So this is what a BLOG looks like from the inside huh ....

I'm sitting here in my office in the little old city of Adelaide, South Australia, mucking around with my new Dell GX270. I just installed Red Hat Enterprise Server 3.0 on it, and I can honestly say it was a sheer delight. The GX270 has the latest Intel video card on it, so getting earlier versions of RH, and even the beta of RH ES 3.0 to work was somewhat of a nightmare. After a few rounds of experimentation (and now what seems like days of work) I was finally able to get a screen res of a whopping 640x480 with 16 colors.

But I was stoked to find that RH ES 3.0 just picked up my graphics card, my spanking cool 18" flat screen monitor and configured a screen res of 1280x1024 with 24bit color RIGHT OUT OF THE BOX!. Just the ticket and makes the upgrade certainly worth the effort, as little as it was.

But why I hear you asking, why are you installing RH ES 3.0?

Well the news my friends, is that the production release of the product I work on, Oracle Application Server (9.0.4) will be certified on RH ES 3.0 when it is released. So I thought I'd take it for a spin and kick the tires so to speak.
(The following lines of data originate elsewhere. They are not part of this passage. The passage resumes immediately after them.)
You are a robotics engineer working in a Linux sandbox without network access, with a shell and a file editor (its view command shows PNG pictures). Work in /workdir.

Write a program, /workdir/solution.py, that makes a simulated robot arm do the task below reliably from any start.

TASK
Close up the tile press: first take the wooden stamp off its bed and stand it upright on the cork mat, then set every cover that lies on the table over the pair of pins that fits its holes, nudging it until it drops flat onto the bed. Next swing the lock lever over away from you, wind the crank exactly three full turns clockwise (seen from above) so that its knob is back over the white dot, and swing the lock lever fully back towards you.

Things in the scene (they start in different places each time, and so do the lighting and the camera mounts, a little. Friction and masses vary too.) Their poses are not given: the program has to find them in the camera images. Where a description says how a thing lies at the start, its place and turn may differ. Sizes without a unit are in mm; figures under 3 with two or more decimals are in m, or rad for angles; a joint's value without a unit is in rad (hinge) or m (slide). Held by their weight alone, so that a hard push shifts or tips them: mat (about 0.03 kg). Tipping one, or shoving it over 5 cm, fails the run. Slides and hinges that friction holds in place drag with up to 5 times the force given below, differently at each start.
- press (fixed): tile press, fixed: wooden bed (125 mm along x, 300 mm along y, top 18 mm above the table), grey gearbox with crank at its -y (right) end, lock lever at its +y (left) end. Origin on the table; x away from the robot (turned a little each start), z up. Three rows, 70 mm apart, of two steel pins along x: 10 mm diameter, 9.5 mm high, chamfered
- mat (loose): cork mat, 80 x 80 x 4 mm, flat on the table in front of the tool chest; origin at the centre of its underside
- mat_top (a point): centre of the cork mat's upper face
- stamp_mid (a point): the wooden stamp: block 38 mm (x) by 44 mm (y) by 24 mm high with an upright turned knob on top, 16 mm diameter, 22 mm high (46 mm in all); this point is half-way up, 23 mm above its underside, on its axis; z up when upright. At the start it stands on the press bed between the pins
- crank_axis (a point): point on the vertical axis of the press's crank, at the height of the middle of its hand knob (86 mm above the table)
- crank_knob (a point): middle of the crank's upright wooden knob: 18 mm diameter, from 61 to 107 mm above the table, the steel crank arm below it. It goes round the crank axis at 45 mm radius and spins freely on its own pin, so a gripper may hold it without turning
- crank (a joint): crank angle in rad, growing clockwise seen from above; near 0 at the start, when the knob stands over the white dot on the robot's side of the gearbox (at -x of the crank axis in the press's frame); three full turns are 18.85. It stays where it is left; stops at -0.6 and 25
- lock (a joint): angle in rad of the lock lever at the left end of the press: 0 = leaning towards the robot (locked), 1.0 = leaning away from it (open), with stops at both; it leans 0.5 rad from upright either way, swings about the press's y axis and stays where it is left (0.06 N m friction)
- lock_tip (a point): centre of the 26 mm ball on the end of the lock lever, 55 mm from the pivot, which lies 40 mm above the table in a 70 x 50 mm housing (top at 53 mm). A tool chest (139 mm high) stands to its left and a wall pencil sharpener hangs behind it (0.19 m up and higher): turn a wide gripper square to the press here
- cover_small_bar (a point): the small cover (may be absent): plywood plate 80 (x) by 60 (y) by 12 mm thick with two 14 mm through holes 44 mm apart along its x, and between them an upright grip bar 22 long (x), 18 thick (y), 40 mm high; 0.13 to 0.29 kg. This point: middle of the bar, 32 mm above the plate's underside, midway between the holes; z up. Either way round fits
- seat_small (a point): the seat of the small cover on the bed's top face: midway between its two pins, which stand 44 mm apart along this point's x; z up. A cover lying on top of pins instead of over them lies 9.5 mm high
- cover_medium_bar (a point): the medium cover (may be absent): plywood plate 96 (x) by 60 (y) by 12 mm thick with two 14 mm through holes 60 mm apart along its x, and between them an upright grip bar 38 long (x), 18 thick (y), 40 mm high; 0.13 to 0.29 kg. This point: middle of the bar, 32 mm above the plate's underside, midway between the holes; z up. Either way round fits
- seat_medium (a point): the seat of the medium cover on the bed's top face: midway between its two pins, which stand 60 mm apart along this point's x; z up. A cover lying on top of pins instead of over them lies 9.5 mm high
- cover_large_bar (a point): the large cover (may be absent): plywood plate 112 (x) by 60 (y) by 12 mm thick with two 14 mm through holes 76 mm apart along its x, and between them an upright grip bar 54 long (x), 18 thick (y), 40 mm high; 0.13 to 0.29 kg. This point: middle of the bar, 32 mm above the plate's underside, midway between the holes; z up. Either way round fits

After pulling down our close to final shiphome area, I ran the installer and layed down the J2EE + Web Cache installation type. Now I know that this might surprise some of you out there in radio land -- much like I was so pleasantly surprised by my RH ES 3.0 experience -- but the install just went in and worked .... well I had to apply a few extra RPMs, and tweak one of our config file files to alter a misconfigured pre-check setting (which I logged as a bug) but Bingo!Bango! it is all installed and running.

And running pretty swiftly I must say, the page loads for the management console (now called "Application Server Control") are like night and day versus night compared to the previous release. It's now usable. My distribution of fancy has always been the oc4j_extended.zip, since it was trivial to install and is quite easy to configure and deploy applications to, via manual modifications of config files. From what I've seen so far of the 904 release, I will certainly be using more of the OracleAS J2EE + Web Cache install. The management via the browser GUI is no longer a burden, and is actually very productive.

Some of the local blokes I share the office have been going full bore with the product since I've been giving them access to some builds from our dev servers. We have our own little cluster setup in the office here on whatever laptops we could scrounge up and get installed with Linux. Our cluster and network has adopted somewhat of a Seinfeld personality at the moment -- we have a cast of nodes in our cluster which include a jerry, george, kramer, elaine, newman, banya, etc.

I'll post some more details of what we've been able to do with our Seinfeld crew next time I feel a blog coming along.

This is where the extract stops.